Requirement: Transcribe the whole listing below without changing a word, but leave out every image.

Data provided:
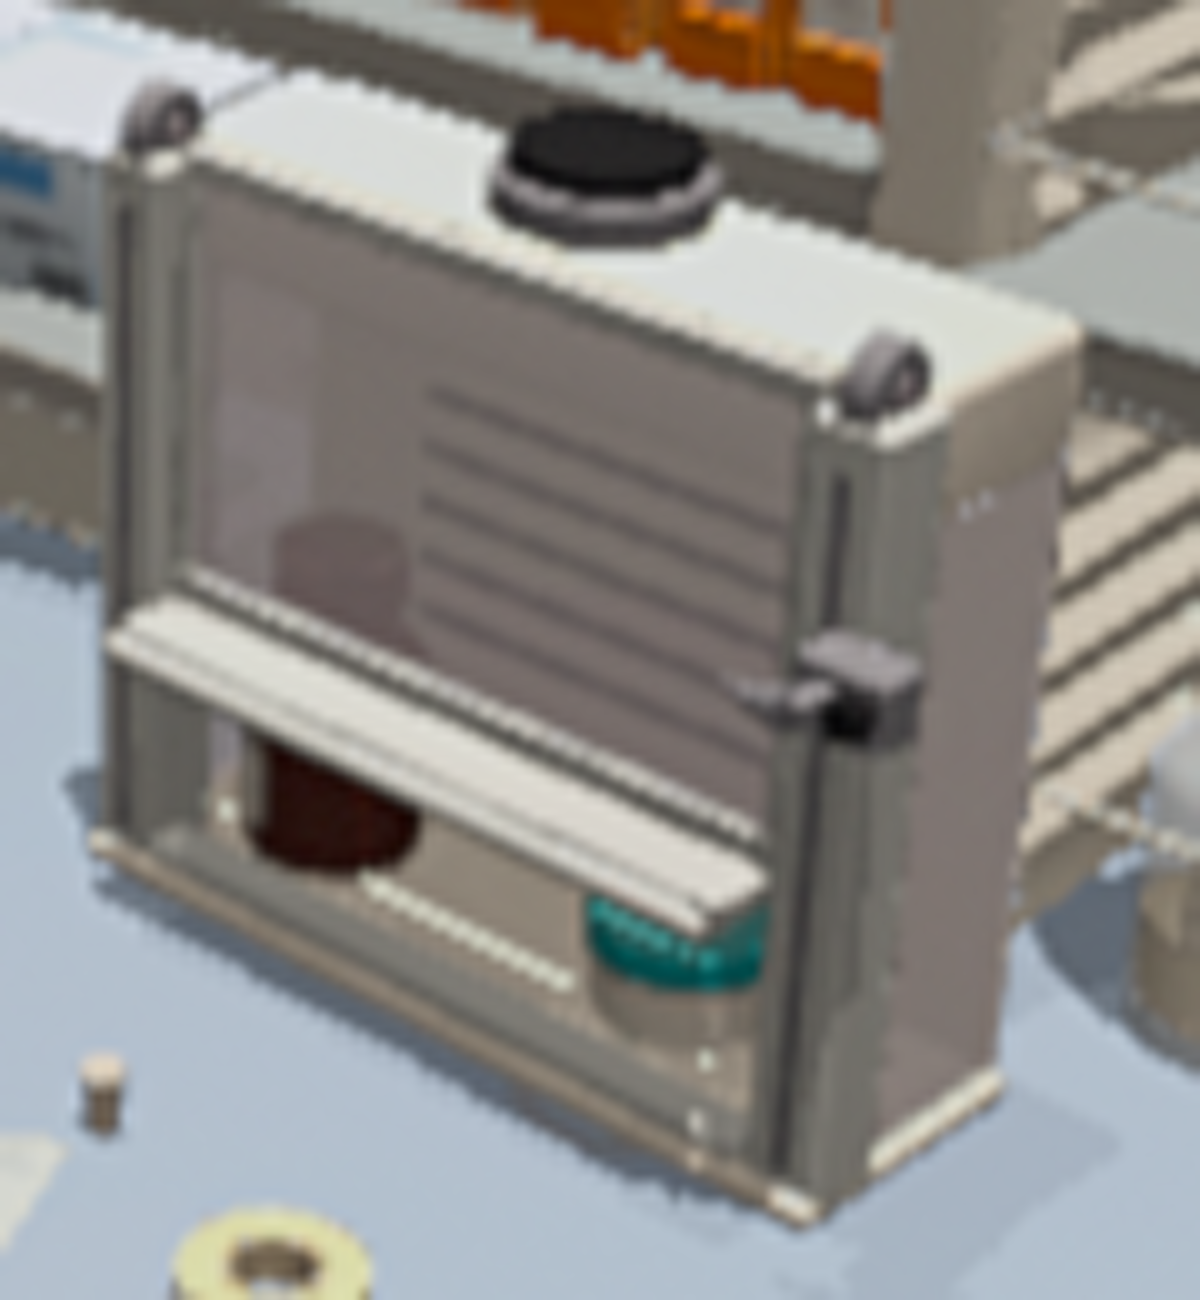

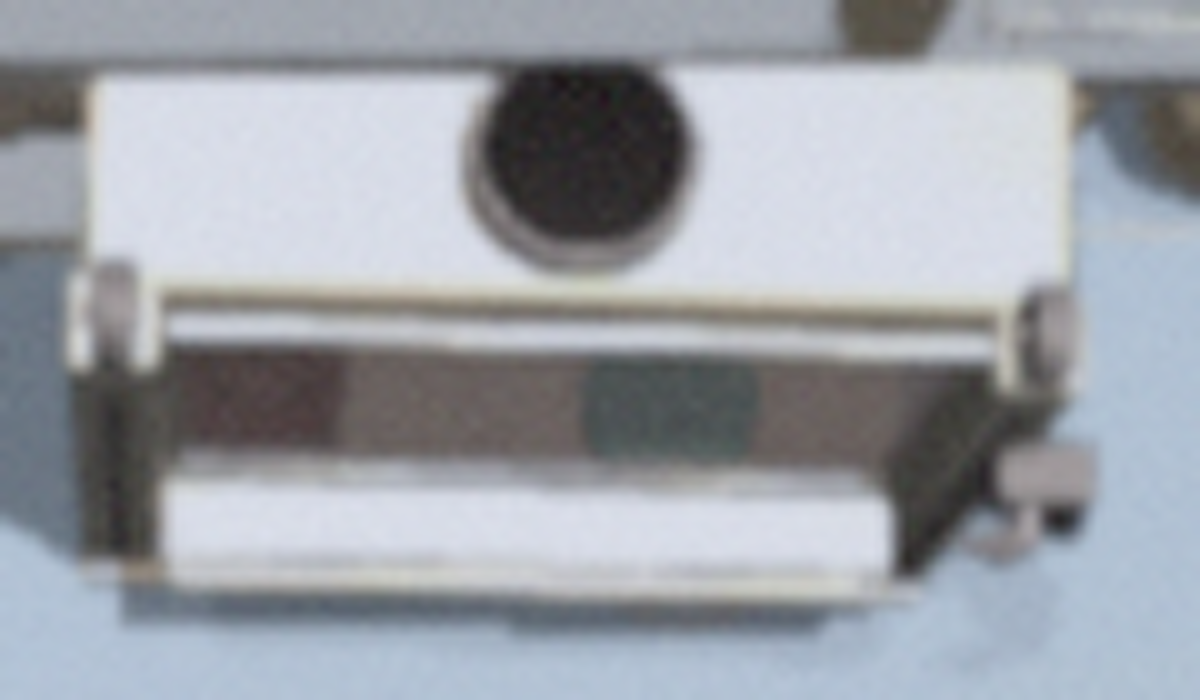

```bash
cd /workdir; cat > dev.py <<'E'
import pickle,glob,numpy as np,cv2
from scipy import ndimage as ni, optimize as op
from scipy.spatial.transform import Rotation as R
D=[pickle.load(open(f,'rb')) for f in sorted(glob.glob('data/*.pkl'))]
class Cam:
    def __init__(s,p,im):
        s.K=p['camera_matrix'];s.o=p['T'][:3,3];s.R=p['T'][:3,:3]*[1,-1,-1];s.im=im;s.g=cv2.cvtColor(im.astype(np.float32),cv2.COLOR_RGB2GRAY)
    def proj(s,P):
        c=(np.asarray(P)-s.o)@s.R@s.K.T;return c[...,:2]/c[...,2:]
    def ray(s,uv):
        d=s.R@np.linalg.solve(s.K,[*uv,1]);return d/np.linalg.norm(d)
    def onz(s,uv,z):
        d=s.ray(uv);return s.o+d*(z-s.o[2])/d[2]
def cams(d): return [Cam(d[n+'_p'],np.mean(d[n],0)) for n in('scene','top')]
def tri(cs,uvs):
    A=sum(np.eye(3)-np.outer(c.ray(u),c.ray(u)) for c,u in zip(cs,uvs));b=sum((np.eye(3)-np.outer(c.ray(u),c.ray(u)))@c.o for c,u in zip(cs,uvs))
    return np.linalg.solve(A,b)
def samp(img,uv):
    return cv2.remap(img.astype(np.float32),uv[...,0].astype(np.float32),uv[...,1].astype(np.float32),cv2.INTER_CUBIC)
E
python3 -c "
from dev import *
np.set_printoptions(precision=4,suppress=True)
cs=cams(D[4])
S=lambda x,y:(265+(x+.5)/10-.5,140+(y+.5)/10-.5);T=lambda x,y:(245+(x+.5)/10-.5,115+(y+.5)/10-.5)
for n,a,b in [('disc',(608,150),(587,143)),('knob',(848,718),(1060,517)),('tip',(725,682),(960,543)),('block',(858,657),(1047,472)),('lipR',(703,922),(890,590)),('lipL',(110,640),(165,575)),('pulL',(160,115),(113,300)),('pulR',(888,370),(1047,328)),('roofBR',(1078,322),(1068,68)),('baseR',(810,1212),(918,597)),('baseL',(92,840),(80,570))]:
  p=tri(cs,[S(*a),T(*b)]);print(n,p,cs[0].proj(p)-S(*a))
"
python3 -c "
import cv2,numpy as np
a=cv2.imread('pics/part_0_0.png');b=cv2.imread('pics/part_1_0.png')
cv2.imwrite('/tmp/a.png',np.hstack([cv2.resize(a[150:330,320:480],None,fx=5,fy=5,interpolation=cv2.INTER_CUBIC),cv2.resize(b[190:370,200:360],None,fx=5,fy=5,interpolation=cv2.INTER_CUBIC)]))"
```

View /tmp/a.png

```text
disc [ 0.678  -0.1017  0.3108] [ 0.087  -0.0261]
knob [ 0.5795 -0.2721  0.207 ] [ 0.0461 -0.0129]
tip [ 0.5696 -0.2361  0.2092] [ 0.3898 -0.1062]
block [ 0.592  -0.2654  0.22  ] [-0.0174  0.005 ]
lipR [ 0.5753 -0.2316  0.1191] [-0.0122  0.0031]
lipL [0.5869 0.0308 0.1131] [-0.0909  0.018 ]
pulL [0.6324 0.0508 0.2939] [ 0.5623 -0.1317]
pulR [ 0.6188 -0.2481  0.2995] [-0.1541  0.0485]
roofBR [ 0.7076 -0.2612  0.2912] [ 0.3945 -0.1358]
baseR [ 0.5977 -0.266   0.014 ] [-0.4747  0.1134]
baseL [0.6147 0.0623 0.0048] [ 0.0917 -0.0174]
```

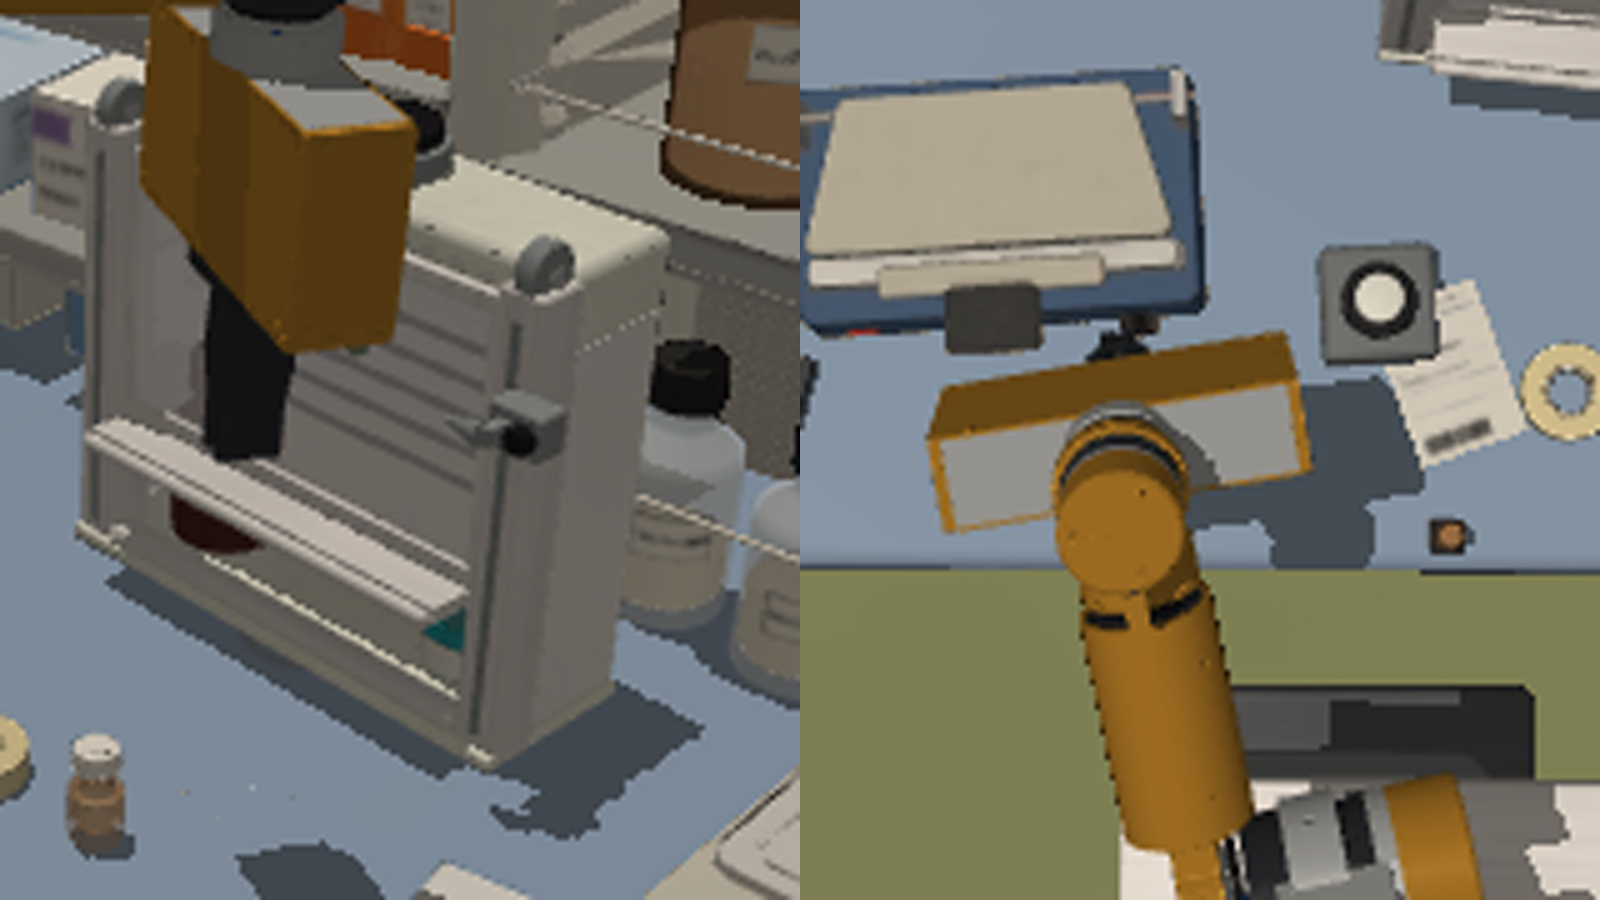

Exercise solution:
```bash
cd /workdir; cat > dev.py <<'E'
import pickle,glob,numpy as np,cv2
from scipy import ndimage as ni, optimize as op
from scipy.spatial.transform import Rotation as R
D=[pickle.load(open(f,'rb')) for f in sorted(glob.glob('data/*.pkl'))]
class Cam:
    def __init__(s,p,im):
        s.K=p['camera_matrix'];s.o=p['T'][:3,3];s.R=p['T'][:3,:3]*[1,-1,-1];s.im=im;s.g=cv2.cvtColor(im.astype(np.float32),cv2.COLOR_RGB2GRAY)
    def proj(s,P):
        c=(np.asarray(P)-s.o)@s.R@s.K.T;return c[...,:2]/c[...,2:]
    def ray(s,uv):
        d=s.R@np.linalg.solve(s.K,[*uv,1]);return d/np.linalg.norm(d)
    def onz(s,uv,z):
        d=s.ray(uv);return s.o+d*(z-s.o[2])/d[2]
def cams(d): return [Cam(d[n+'_p'],np.mean(d[n],0)) for n in('scene','top')]
def tri(cs,uvs):
    A=sum(np.eye(3)-np.outer(c.ray(u),c.ray(u)) for c,u in zip(cs,uvs));b=sum((np.eye(3)-np.outer(c.ray(u),c.ray(u)))@c.o for c,u in zip(cs,uvs))
    return np.linalg.solve(A,b)
def samp(img,uv):
    return cv2.remap(img.astype(np.float32),uv[...,0].astype(np.float32),uv[...,1].astype(np.float32),cv2.INTER_CUBIC)
E
python3 -c "
from dev import *
np.set_printoptions(precision=4,suppress=True)
cs=cams(D[4])
S=lambda x,y:(265+(x+.5)/10-.5,140+(y+.5)/10-.5);T=lambda x,y:(245+(x+.5)/10-.5,115+(y+.5)/10-.5)
for n,a,b in [('disc',(608,150),(587,143)),('knob',(848,718),(1060,517)),('tip',(725,682),(960,543)),('block',(858,657),(1047,472)),('lipR',(703,922),(890,590)),('lipL',(110,640),(165,575)),('pulL',(160,115),(113,300)),('pulR',(888,370),(1047,328)),('roofBR',(1078,322),(1068,68)),('baseR',(810,1212),(918,597)),('baseL',(92,840),(80,570))]:
  p=tri(cs,[S(*a),T(*b)]);print(n,p,cs[0].proj(p)-S(*a))
"
python3 -c "
import cv2,numpy as np
a=cv2.imread('pics/part_0_0.png');b=cv2.imread('pics/part_1_0.png')
cv2.imwrite('/tmp/a.png',np.hstack([cv2.resize(a[150:330,320:480],None,fx=5,fy=5,interpolation=cv2.INTER_CUBIC),cv2.resize(b[190:370,200:360],None,fx=5,fy=5,interpolation=cv2.INTER_CUBIC)]))"
```

View /tmp/a.png

```text
disc [ 0.678  -0.1017  0.3108] [ 0.087  -0.0261]
knob [ 0.5795 -0.2721  0.207 ] [ 0.0461 -0.0129]
tip [ 0.5696 -0.2361  0.2092] [ 0.3898 -0.1062]
block [ 0.592  -0.2654  0.22  ] [-0.0174  0.005 ]
lipR [ 0.5753 -0.2316  0.1191] [-0.0122  0.0031]
lipL [0.5869 0.0308 0.1131] [-0.0909  0.018 ]
pulL [0.6324 0.0508 0.2939] [ 0.5623 -0.1317]
pulR [ 0.6188 -0.2481  0.2995] [-0.1541  0.0485]
roofBR [ 0.7076 -0.2612  0.2912] [ 0.3945 -0.1358]
baseR [ 0.5977 -0.266   0.014 ] [-0.4747  0.1134]
baseL [0.6147 0.0623 0.0048] [ 0.0917 -0.0174]
```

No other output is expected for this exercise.